Analgesia after lesions of nucleus reticularis magnocellularis: differential effect on supraspinal versus spinal pain reflexes.

The present studies examine the effect of bilateral electrolytic lesions of descending fibers arising from nucleus reticularis magnocellularis (NMC) on responding to noxious peripheral thermal or mechanical stimulation and on spinal cord monoamine levels. The lesion effects were quantified by examining two supraspinally organized pain responses, the hot plate latency and vocalization threshold and two spinally organized nociceptive reflexes, tail flick latency and hind limb flexion threshold. Following interruption of descending NMC fibers, a profound analgesia was observed on supraspinally organized pain responses. Assay of spinal cord serotonin (5-HT) indicated that the NMC lesions also destroyed appreciable numbers of descending 5-HT fibers of passage originating in nucleus raphe magnus (RM). A modest hypersensitivity to pain occurred after control lesions in RM suggesting that the analgesia observed after NMC lesions would have been even more pronounced if RM fibers of passage had not been concomitantly destroyed. To assess whether the analgesia observed after NMC lesions was due to non-specific destruction of a given volume of reticular tissue, control lesions were placed in nucleus subcoeruleus (NSC).
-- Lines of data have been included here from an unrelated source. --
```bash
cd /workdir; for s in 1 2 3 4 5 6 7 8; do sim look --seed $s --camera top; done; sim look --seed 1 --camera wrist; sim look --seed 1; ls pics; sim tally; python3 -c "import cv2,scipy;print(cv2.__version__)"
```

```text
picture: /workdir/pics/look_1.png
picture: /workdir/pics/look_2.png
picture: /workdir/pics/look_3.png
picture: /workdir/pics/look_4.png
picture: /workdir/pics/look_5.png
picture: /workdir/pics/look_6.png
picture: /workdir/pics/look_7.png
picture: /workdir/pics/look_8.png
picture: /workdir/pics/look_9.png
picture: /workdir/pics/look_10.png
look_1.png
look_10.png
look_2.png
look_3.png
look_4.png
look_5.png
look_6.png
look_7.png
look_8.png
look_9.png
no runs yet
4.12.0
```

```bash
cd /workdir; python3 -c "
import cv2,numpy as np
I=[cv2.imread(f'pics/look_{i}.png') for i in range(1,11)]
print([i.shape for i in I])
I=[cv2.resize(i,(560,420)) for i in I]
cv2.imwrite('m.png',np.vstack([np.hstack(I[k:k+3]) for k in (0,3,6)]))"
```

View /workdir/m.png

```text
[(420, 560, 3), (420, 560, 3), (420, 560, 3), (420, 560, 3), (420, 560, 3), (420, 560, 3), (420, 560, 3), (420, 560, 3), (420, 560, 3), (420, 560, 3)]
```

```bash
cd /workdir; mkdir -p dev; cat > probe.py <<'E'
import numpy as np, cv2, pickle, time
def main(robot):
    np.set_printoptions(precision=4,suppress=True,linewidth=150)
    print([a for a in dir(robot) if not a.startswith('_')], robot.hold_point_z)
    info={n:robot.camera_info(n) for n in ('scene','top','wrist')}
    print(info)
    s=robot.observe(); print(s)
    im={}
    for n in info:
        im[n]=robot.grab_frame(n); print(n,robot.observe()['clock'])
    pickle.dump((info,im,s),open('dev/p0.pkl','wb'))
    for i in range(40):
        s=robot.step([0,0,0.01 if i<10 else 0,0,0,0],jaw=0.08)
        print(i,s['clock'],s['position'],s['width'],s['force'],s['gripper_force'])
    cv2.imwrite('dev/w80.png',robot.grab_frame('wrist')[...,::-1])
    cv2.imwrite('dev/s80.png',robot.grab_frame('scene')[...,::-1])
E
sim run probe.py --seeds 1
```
NSC lesions resulted in a hypersensitivity to pain and significant depletion of spinal cord noradrenaline (NA). These data suggest both that the analgesia observed after NMC lesions was not due to non-specific destruction of the reticular formation, and that descending NSC NA fibers tonically suppress pain. The above analgesic effects were observed exclusively on supraspinally organized pain responses, not spinally organized nociceptive reflexes. This supported previous studies demonstrating differential descending control of nociception in the spinal versus intact preparations. In summary, the present data suggest that descending NMC fibers tonically suppress ascending pain transmission.